陈佑很快蹲下身,把掉在地上的哈密瓜全都捡回到了盒子里,然后才安安静静地离开了这里。
看着这人的背影,简秩舟感觉有些头疼。
或许他应该把陈佑养在另一个房子里,他是个很需要独立空间的人,说的直白一点,他对陈佑也仅仅只有性|需求而已,这个人的过分黏人显然令他感到了腻烦。
但同时陈佑又是个坏毛病很多的人,简秩舟觉得如果让他单独住到其他房子里去,陈佑就又会变成一开始他见到他时,那副让人倒胃口的模样。
所以思考过后,简秩舟认为暂时还是先将他放在自己身边,至少在他玩腻陈佑之前。
*
简秩舟之前就告诫过陈佑很多次,掉在地上地东西就不能再吃了,但陈佑尝试了也很多次,却还是没办法将那盒好好的果切丢掉。
于是他用水把哈密瓜冲了一下,然后躲进房间里,把那盒果切偷偷全吃完了。
洗完手趴到床上的时候,陈佑忽然想起自己人生中第一次吃哈密瓜,还是在读小学的时候。
他对小时候的记忆好像有一点模糊了。
那会儿他看见同学买辣条吃,陈佑就跟在他们后边流口水,然后捡起他们吃完丢掉的包装袋,撕开舔味道。
那些小孩看见了,就骂他恶心,后来干脆还拿石子砸他,说他身上有传染病,都是细菌,让他不要再跟着他们了。
他小时候比现在可傻多了,他没有零花钱,就一直求爷爷给,爷爷禁不住他磨,就给了他五毛钱。
陈佑记得自己那天去小卖部买了一包辣条,自己其实馋得要死,但也没舍得吃,而是把这包辣条给了之前那个同学。
比起好吃的,他其实更想要朋友。

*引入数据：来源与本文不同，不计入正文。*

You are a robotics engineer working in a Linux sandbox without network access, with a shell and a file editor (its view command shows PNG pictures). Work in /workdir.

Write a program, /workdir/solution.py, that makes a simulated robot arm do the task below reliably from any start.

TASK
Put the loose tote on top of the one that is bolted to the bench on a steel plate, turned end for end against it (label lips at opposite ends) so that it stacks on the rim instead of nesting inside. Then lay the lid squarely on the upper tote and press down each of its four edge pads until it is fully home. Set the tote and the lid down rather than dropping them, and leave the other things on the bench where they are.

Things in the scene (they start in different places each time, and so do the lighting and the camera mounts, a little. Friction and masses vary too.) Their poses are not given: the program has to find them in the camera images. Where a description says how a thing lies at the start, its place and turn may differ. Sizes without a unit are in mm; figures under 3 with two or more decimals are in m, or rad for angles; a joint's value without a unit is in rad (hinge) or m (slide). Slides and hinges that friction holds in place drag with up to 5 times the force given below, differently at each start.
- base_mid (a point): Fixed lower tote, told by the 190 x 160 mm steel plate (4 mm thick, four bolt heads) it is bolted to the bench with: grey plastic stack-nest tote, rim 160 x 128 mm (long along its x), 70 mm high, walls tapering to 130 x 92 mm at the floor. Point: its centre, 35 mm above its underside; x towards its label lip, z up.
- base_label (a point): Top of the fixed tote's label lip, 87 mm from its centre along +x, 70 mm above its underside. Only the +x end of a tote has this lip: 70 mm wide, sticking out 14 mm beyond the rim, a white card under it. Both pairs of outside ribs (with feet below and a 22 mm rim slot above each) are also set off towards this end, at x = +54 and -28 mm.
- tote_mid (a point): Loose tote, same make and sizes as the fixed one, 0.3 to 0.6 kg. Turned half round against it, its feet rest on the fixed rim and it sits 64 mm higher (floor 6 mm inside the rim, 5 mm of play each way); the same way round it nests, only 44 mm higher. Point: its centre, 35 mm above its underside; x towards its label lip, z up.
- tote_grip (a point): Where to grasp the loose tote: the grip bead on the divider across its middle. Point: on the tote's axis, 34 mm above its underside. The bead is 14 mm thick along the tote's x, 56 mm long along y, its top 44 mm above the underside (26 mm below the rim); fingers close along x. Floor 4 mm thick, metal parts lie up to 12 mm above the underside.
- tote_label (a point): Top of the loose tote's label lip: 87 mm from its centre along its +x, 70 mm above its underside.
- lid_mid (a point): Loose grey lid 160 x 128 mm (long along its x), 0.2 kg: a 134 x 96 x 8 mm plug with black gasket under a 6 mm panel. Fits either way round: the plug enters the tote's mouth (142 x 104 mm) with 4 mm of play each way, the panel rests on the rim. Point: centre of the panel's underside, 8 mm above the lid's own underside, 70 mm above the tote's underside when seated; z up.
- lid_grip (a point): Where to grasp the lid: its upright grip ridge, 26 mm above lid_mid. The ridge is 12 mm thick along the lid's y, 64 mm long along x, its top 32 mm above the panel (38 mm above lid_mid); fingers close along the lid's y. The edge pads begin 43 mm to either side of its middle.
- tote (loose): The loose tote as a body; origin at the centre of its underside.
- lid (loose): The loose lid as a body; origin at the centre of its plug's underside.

虽然有爱他的爷爷,可是陈佑总还是会感觉到孤独。
他笑着对那个同学说:“这个还给你……我没有传染病的,你以后不要那么说我了。”
可那个同学一下就把那包辣条打掉了,他已经不记得那个同学的脸了,但陈佑还记得他说的话。
他先是跑开了一点,然后捂住鼻子,大喊道:“我不要和你讲话!你说话也有细菌。”
“你就是一个大病毒,我妈说我上次生病就是因为你!”
更多的细节,陈佑好像也想不起来了。
再后来他就认识了闯哥他们,别的小孩都不愿意和他玩,只有闯哥他们愿意带他上一起。
有一次陈佑看见他们一起吃哈密瓜,陈佑没吃过,很馋,可是他们自己都不够分,他求了很久,他们才把剩下的瓜皮丢给他吃。
陈佑心里其实还挺高兴的,他一点都不觉得脏。
可是吃的时候被爷爷看见了,爷爷很生气,一路拽着他回到家里。
陈佑不太记得爷爷那天骂他什么了,他只记得自己听不太懂,然后爷爷的眼睛红了,又说了句对不起他。
当天傍晚,爷爷带他到水果店里挑了一个最小的哈密瓜。
陈佑看见爷爷从那个破旧的腰包里掏出皱巴巴的零钱的时候,觉得自己好像错了。
但他并没有难过太久,因为那颗哈密瓜很甜,他叫爷爷吃,爷爷摇头,所以陈佑贪心地把一整颗哈密瓜都吃完了。
陈佑攥着爷爷的那件旧衣服,躺在这张柔软舒适的床上。他现在有钱了,住在别墅里,不会冷也不会饿。
他现在过得很“幸福”。
可是陈佑觉得自己想爷爷了,很想很想。
19. 第19章
第二天下午,陈佑终于又见到了楚砚。
那枚戒指后来好像让简秩舟给丢进了垃圾桶,陈佑没找着,就是找着了,他也不好意思再拿去还给楚砚。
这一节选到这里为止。